Slessor’s traffic consultants, Cole Engineering, have delivered a report designed to bring a smile to the developer’s face.

They say in the summary

the proposed development is expected to operate generally within the available roadway capacity with some localized intersection movements operating at or near capacity.

Really?

The report later predicts that a long list of major intersections within the study (secondary plan) area are likely to be operating at or over capacity in 2021 during all analyzed peak periods.

By 2021 they say potential developments in the Secondary Plan area will generate hundreds of additional vehicle movements every day – for example, 772 two way trips in the Saturday peak hour. Slightly fewer for weekday peaks.

The consultants have some ideas to keep the traffic moving. George Street could get collector status and become a four lane road, up from two.

North bound traffic on George Street would have to turn west on to Yonge, rather than east into the residential neighbourhood.

The traffic engineers make a lot of assumptions using their “engineering judgement”. This is consultant-speak for reading the tea leaves.

They predict the roads are not going to clog up and become gridlocked because they expect 15% of people (rising to 25%) to get about using non-auto options – walking, cycling, transit and so on.

Fair enough. I am all in favour of encouraging people to leave their cars at home and use alternative modes of transport. The big question is how to do it. The consultants say developers could hand out free bus passes. Hmmmm.

Certainly, making bus travel cheap is one option. (After the recent transit dispute, bus travel was free for a month or so and ridership leapt 10%)

The consultants refer to current Town car parking standards as one parking space per apartment. The original report from the Town’s planners a year ago gives 1.5 spaces for every so called “adult lifestyle unit”. Slessors, I recall, wanted to increase that to 2 spaces.

If the Town has since reduced its parking standards for monster condominiums – and it looks like it has - that’s good.

With only a few weeks to go before the Slessors take their case to the OMB, there are still a lot of ifs and buts.

By 2026, the planners want the Yonge Street – Upper Canada Mall intersection to lose its traffic lights following the construction of a proposed new street “B” that would provide a new access to Upper Canada Mall.

The signalized intersection that is currently operating gives access to the Slessor site and the consultant tells us the owner does not agree with or consent to the existing traffic signal being removed.
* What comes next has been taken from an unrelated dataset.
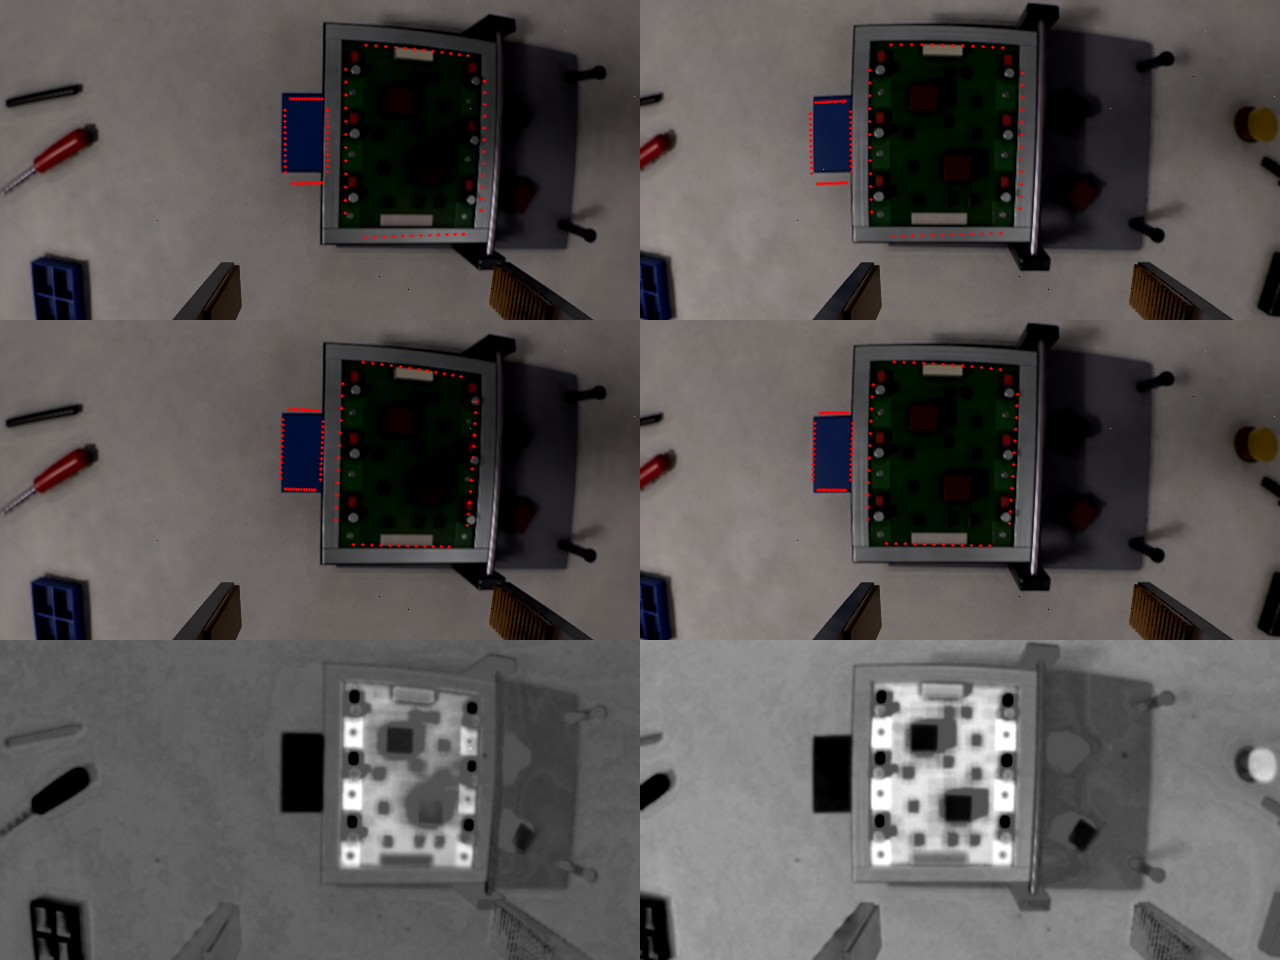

Clearly, the Slessors believe that traffic signals at the intersection are crucially important for the success of their development and they are not going to give them up without a fight.

I don’t know how this will play out.

So, where does this leave us?

The consultants predict the Slessor development and all the others in the pipeline, will generate extra traffic (they could hardly suggest otherwise) but, with a tweak here and a new road there, the system will cope.

Not sure it is quite that simple. You can read the traffic study here. Scroll to Updated Traffic Impact and Parking Study 18 October 2012.

The Appendices, containing important information, are missing from the downloaded report. (or were)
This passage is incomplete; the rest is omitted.